Wednesday’s state title match came down to the wire. After the first sets, Washington led four of the seven matches in its bid to end the Governors’ run of consecutive state titles. But Johnson roared back and claimed three of the first four final results.

It just needed one more match out of the final three to claim another state crown.

“To have three sets going on at the same time to decide the match, we kind of brought the team together and talked about how the pressure is not on one person, but you want to be the reason for the team,” Fischbach said.

The win came from what may have looked like an unlikely source.

Alexis Xiong and Lena Nguyen rallied from a first-set defeat to win at No. 3 doubles, giving Johnson a 4-3 victory over Washington at Eden Prairie High School to win the Governors their seventh straight state title, 11th in the past 12 years and 12th overall in program history.

It was surprising, perhaps, considering the duo featured one player who hadn’t played badminton prior to this season and another who was just elevated to varsity last week.

“To step up and just be able to play at a high level and decide the match was really something special,” Fischbach said.

That was the story of Johnson’s season. A rash of injuries and illnesses meant players had to step up.

It reached a point where Johnson’s coaching staff considered jumbling its lineups to find different combinations. Instead, the Governors elected to keep elevating players who’d put in the work to earn their opportunities. The move paid off. Another title is Johnson’s.

That was likely much to the chagrin of everyone else in attendance. Johnson is Goliath, and everyone else is always waiting for it to fall. Not this year.

Fischbach credited the alumni activity with helping Johnson stay on top. Six Johnson alums — one assistant and five volunteers — were on hand Wednesday to help coach and keep the streak alive.

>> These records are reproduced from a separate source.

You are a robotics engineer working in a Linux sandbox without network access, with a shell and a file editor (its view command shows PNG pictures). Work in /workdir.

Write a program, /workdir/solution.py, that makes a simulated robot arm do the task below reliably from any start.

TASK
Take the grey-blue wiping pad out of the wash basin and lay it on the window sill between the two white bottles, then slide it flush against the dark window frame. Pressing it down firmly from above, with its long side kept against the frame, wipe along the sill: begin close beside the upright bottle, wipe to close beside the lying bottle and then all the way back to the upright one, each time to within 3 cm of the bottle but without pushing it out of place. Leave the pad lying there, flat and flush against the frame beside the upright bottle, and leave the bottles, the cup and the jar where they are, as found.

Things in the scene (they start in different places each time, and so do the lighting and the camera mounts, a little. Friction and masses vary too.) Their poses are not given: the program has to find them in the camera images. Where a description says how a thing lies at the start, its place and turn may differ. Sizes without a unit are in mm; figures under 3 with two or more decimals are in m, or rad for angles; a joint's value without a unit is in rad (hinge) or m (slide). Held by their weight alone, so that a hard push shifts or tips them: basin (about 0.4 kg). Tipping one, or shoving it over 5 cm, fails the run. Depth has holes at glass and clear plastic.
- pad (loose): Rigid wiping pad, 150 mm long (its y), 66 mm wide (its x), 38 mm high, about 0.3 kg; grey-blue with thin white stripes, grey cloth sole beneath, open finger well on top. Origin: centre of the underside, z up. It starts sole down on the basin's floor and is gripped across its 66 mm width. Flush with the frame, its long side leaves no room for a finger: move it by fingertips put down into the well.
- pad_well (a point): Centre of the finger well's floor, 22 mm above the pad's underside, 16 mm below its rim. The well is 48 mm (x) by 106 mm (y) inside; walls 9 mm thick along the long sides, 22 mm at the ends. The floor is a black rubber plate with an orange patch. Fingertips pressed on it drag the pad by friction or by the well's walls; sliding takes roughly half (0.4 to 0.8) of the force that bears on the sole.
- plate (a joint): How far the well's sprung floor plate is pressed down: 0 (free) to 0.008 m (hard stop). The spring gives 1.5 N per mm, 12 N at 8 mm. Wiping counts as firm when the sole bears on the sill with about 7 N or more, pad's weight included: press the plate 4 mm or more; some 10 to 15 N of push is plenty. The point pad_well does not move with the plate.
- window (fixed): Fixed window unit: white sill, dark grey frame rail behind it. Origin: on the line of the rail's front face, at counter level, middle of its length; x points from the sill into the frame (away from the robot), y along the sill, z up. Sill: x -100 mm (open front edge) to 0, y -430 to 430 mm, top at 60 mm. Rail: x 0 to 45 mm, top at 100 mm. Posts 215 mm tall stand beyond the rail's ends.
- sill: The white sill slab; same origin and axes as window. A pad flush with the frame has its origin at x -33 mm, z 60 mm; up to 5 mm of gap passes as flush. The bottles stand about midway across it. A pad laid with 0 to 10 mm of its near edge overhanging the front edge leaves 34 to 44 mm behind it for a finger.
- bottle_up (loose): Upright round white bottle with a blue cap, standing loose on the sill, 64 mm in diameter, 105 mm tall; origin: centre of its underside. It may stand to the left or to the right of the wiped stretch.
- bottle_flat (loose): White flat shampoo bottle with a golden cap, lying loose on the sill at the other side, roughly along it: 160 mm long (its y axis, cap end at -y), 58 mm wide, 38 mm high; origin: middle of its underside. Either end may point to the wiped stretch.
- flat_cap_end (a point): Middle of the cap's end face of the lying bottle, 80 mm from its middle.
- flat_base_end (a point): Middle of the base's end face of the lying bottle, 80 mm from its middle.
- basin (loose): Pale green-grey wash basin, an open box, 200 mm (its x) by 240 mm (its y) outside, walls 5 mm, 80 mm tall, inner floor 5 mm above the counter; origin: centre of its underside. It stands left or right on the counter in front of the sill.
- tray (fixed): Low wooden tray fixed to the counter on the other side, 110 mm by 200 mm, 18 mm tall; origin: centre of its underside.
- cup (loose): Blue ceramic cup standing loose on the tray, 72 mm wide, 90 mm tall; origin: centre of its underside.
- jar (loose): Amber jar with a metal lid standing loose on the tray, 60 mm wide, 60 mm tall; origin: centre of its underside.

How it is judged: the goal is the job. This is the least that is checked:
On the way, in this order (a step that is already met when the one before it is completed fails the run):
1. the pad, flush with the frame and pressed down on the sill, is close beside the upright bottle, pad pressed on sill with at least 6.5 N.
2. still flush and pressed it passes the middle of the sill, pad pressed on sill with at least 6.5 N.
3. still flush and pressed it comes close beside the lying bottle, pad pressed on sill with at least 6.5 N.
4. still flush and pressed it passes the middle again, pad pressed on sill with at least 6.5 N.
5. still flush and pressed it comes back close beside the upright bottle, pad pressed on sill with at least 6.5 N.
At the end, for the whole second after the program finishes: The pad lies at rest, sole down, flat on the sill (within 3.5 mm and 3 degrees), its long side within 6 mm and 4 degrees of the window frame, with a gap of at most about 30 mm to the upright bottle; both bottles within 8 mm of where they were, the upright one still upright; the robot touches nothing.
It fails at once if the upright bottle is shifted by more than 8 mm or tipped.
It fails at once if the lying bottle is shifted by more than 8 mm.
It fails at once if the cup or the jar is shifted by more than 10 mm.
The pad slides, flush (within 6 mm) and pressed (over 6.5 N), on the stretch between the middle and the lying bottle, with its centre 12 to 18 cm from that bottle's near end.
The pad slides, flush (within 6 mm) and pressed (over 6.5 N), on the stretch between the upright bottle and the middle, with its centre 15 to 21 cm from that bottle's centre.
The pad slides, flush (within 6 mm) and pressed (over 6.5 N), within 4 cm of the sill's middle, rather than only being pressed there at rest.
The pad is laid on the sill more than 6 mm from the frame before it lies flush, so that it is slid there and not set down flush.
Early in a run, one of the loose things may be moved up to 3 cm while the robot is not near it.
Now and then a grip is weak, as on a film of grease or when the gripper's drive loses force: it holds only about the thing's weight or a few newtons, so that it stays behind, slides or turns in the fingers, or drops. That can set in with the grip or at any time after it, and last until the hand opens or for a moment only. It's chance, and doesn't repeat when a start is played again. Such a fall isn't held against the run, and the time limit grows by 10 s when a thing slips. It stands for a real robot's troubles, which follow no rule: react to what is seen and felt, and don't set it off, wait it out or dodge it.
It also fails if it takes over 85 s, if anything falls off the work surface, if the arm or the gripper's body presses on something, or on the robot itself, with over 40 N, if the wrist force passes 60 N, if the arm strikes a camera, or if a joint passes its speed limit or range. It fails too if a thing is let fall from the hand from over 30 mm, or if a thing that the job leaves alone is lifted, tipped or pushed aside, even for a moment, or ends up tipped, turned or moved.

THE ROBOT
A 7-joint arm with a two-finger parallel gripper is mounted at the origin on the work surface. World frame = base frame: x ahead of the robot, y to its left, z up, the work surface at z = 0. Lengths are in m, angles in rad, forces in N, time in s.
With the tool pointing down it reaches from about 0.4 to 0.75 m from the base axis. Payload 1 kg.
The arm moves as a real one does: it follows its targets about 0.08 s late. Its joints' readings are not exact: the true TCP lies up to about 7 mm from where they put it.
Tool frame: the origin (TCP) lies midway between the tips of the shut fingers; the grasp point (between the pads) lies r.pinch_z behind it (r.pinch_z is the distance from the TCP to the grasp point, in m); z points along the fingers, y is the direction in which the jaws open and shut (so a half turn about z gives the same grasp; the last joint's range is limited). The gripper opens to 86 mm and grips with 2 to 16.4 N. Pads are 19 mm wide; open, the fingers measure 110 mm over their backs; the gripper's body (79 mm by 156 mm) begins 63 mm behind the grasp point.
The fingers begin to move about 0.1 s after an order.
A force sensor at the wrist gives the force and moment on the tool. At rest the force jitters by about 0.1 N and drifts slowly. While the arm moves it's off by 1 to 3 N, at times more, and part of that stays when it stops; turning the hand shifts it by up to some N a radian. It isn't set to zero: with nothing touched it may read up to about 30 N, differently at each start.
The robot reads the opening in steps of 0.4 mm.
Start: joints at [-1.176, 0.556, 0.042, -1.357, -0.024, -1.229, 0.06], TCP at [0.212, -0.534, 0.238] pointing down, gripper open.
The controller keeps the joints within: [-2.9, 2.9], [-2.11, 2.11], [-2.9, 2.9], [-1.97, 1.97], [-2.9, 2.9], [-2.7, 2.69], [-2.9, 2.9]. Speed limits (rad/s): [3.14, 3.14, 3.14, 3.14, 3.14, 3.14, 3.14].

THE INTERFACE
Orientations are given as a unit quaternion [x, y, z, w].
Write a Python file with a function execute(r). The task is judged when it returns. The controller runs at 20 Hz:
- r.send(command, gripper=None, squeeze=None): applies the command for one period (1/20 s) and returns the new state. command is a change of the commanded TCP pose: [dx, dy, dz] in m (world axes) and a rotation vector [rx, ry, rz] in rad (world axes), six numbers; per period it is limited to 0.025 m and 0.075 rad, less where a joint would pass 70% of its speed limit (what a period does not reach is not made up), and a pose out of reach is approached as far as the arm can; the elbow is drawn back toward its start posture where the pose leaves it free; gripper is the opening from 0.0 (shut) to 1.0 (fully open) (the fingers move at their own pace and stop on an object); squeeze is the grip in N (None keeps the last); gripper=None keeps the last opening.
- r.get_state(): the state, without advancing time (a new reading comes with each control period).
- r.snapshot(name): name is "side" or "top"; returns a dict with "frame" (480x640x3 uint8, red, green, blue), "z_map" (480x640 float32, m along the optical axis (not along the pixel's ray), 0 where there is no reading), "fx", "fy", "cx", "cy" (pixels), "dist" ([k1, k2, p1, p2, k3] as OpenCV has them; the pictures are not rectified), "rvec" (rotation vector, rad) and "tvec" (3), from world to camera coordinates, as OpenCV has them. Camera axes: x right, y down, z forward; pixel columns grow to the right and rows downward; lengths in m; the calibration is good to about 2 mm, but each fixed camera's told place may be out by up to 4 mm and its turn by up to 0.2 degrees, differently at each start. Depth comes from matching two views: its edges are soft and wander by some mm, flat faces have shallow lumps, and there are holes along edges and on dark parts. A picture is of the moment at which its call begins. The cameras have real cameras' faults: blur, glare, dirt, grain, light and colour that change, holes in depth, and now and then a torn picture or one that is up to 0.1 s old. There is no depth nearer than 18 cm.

“The young girls take pride in the tradition and they see the older girls and how much it means to them, too,” he said. “We talk about how everyone is rooting against us, so we’ve got to be with each other. The whole gym is cheering when the other girl gets a point, and we just have our 10 teammates and the alumni — it’s a little different. … It’s our team, that’s what we focus on. We try to block out the noise and just focus on what we accomplish. We work hard and we earn it.”